Tag Archives: faith

The Lemons and Me and This Season

I found a patch of fireweed last week that was in full fuzz, and I couldn’t believe my eyes.

How are we here so quickly?

How are we six weeks out from winter now, with the Sockeye gone and the Coho here, and with those Silvers running, the feeling of frost each morning has rushed in too, and the need for a reset each night lingers?

Oh, it’s been a year. And it’s just August.

I think every single person close to me feels the same.

It’s been a year.

It was supposed to be the year when we all finally…FINALLY threw off the bad memories of the pandemic…when we all had a fresh start…when it was just going to be a page-turner and a chapter-changer.

But man, it’s been a year.

And this time of year, this particular season, it always has me yearning for a new planner.

A fresh start.

College classes start back up, a fresh new year begins in my job, my babies crank up their schooling…

It’s a natural start to new beginnings, and some years are happy and others are reflective…
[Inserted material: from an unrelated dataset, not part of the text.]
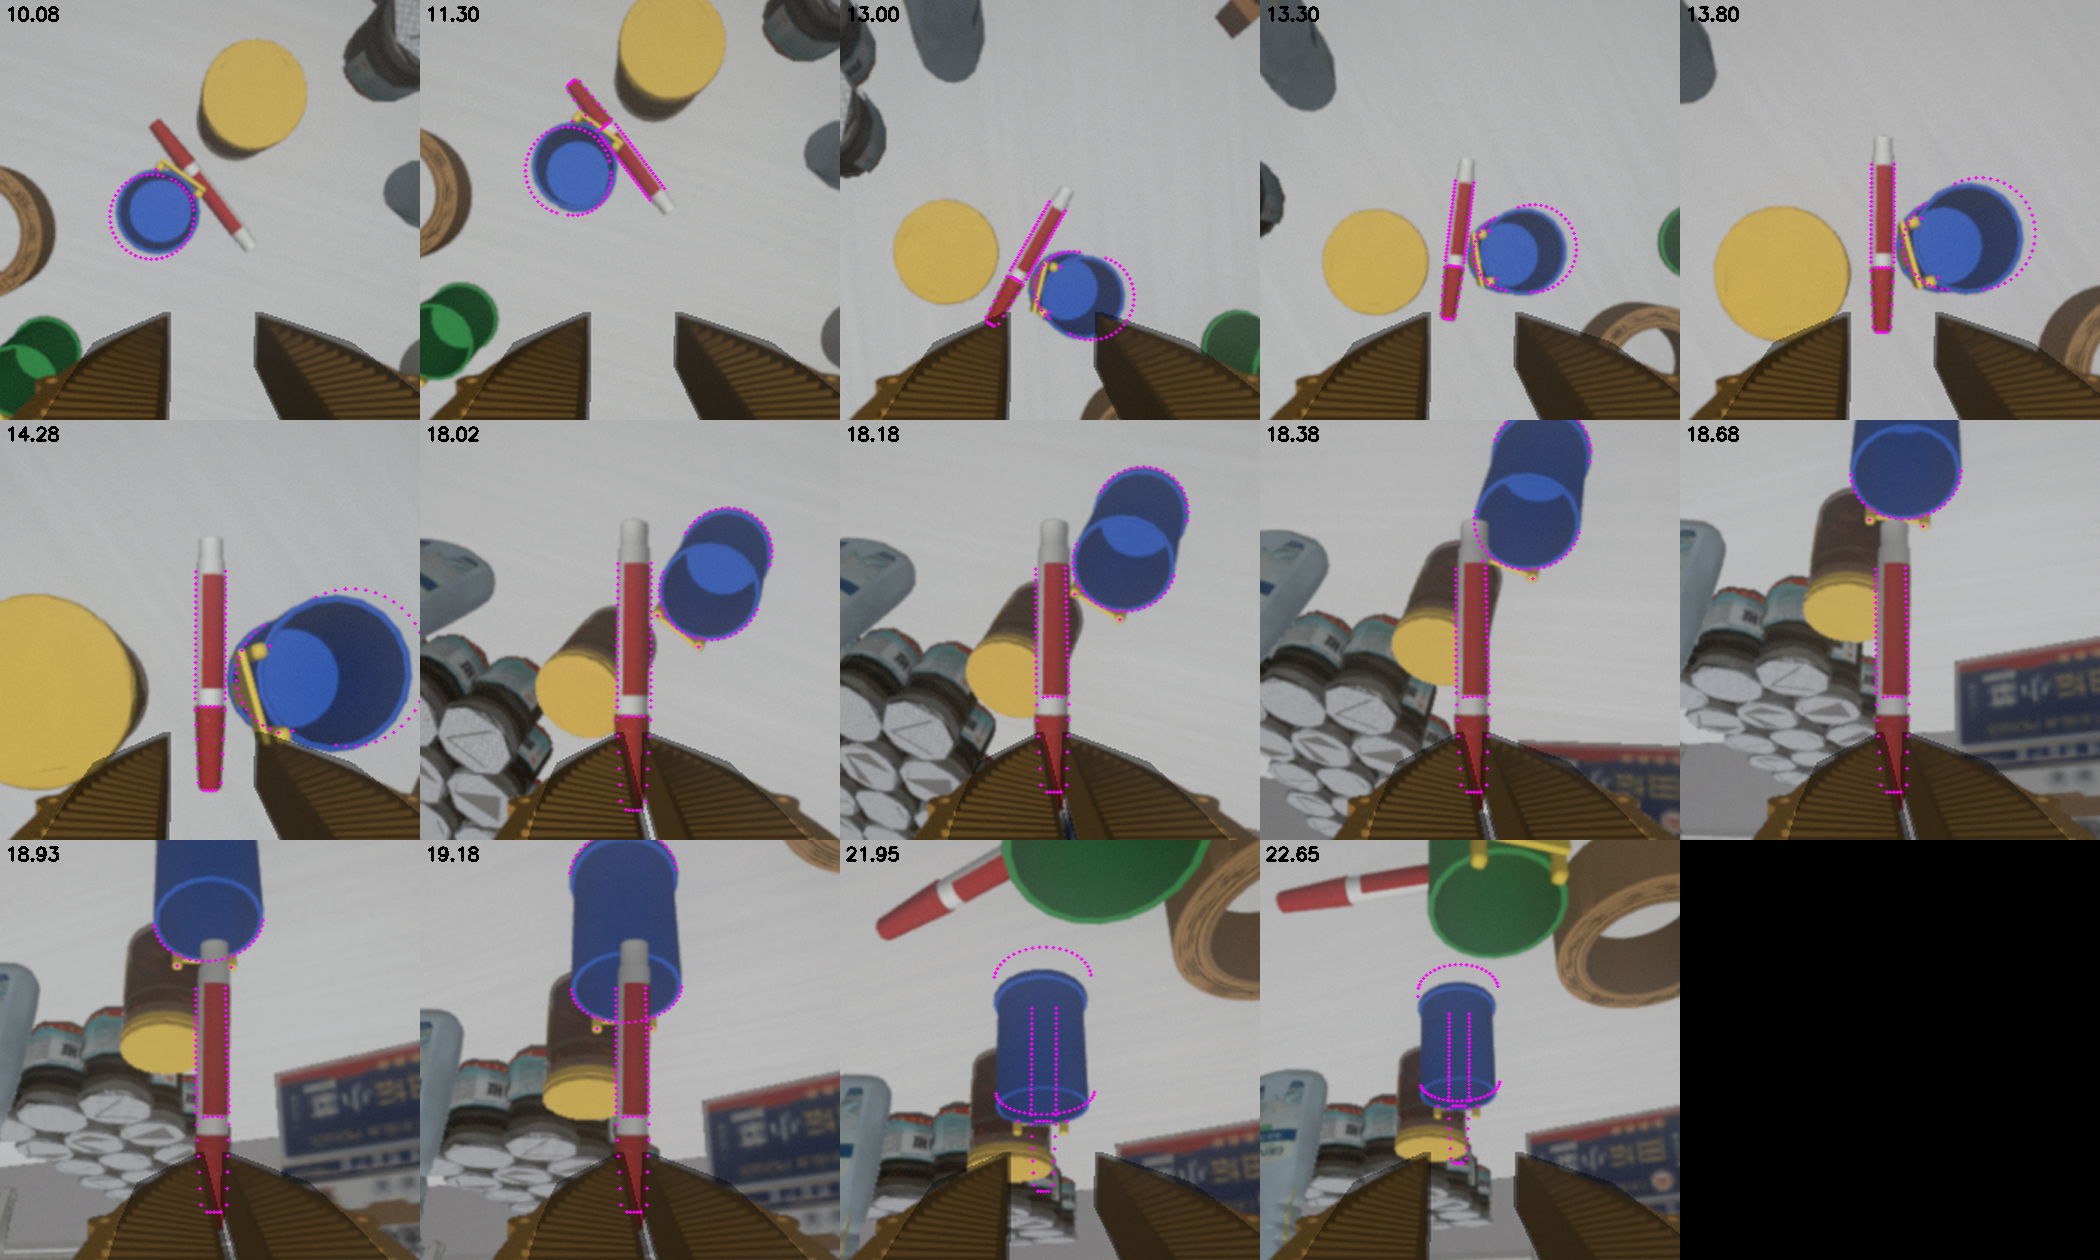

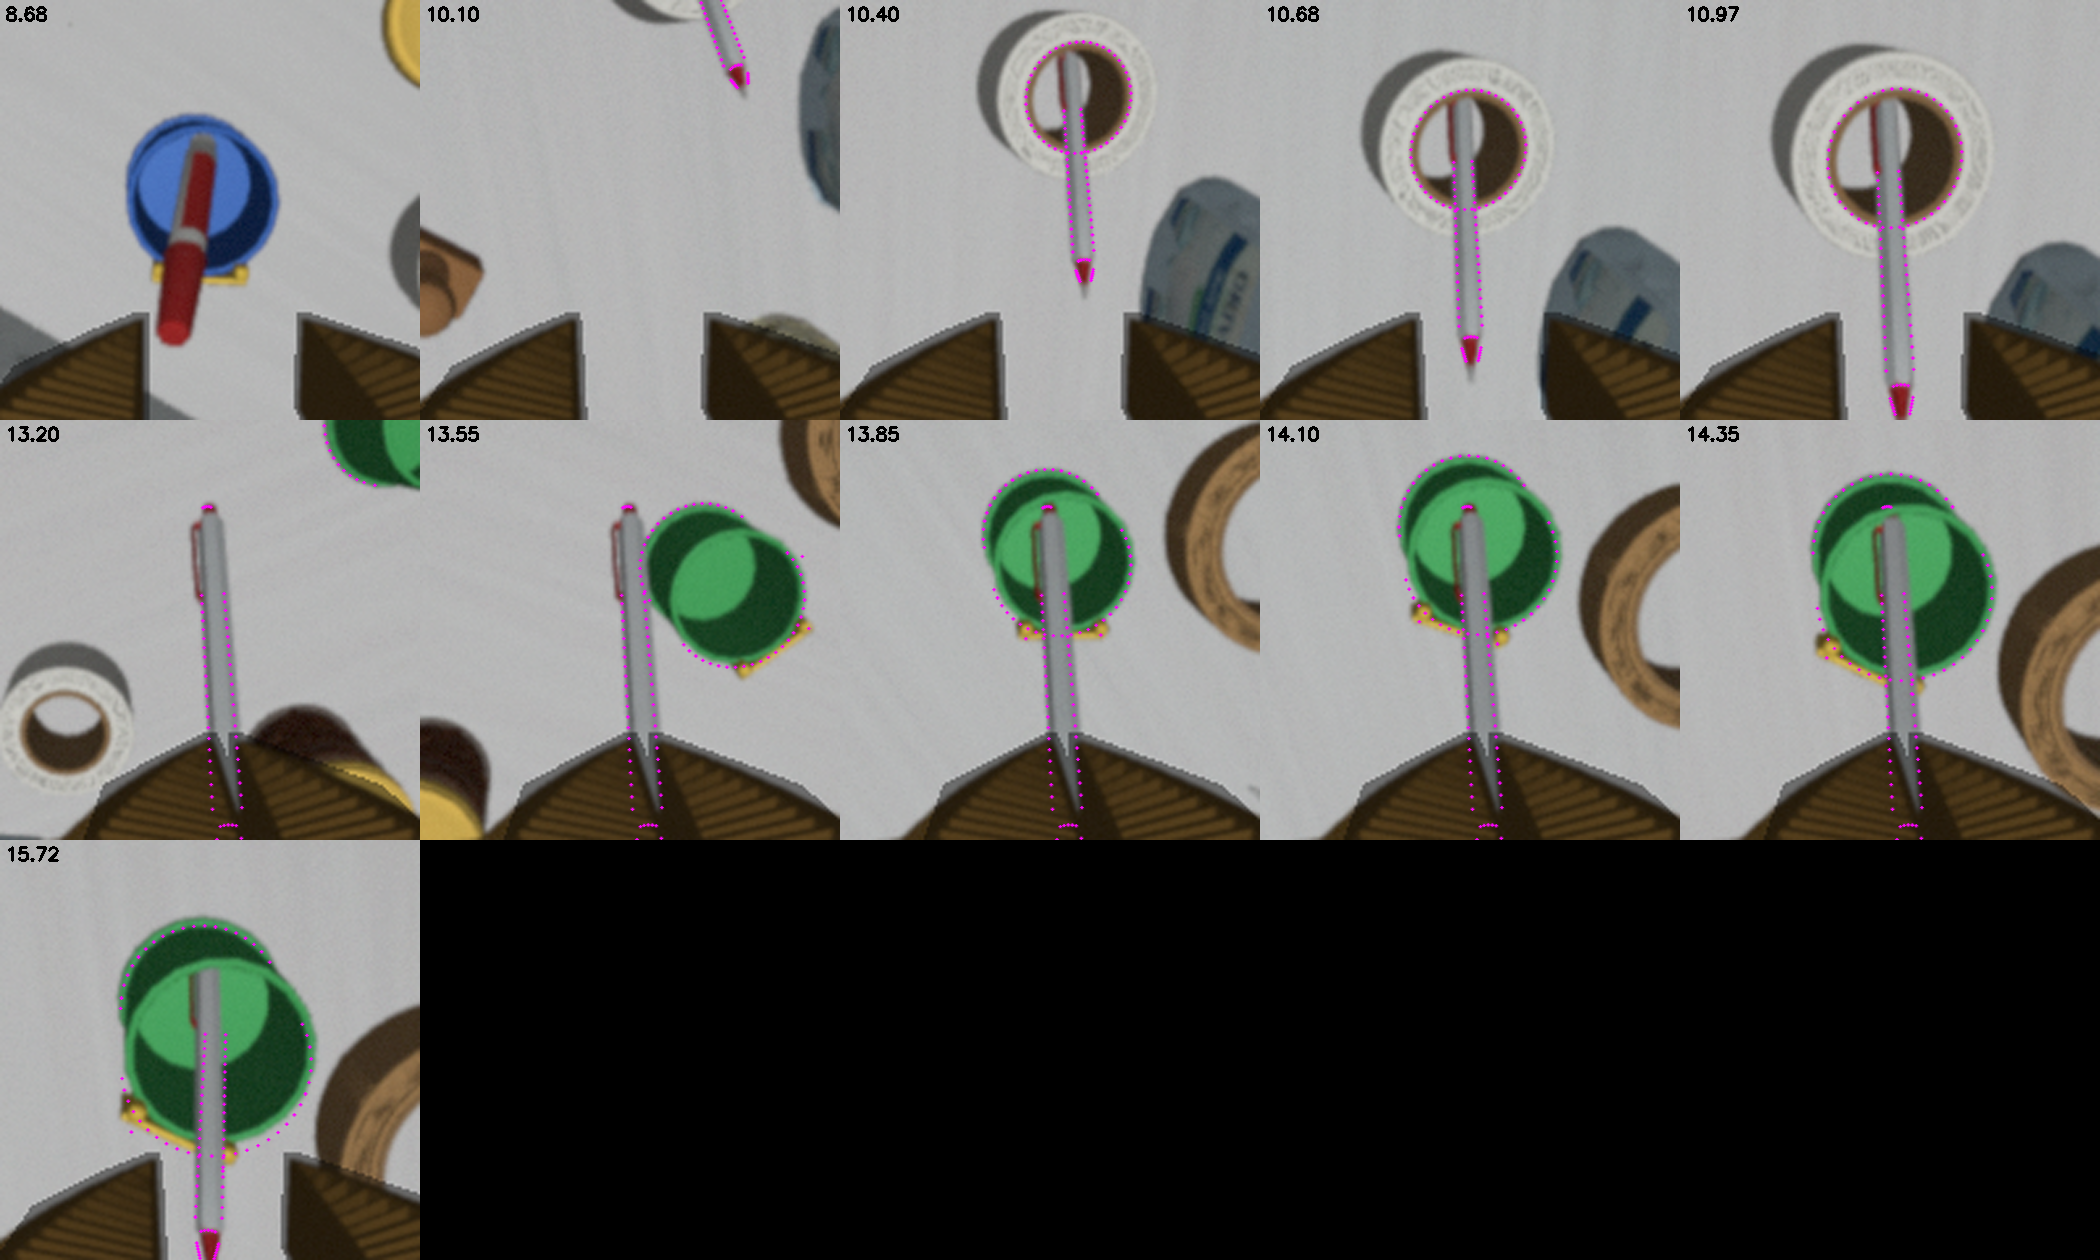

but this one…this one has been a little sad.

Oh I still want a new planner. I’ve chosen my 2026 version, I’ve got the stickers ordered, I’ve got a PLAN for the planner.

That’s just because I’m looking to rein some things in, though.

Looking for some sense in the sadness…some methodical for the melancholy.

Because the older I get, the harder it comes, this changing-of-the-seasons.

And as I take stock in the state of things here in this bottom quarter of 2025, I feel the weight of it all.

This season that has a nation divided. Once again, here we are divided, this time uglier somehow.

This season that has me facing the rest of my life without my mama by my side.

This season that has our family walking the line of being empty-nesters while still having children living at home.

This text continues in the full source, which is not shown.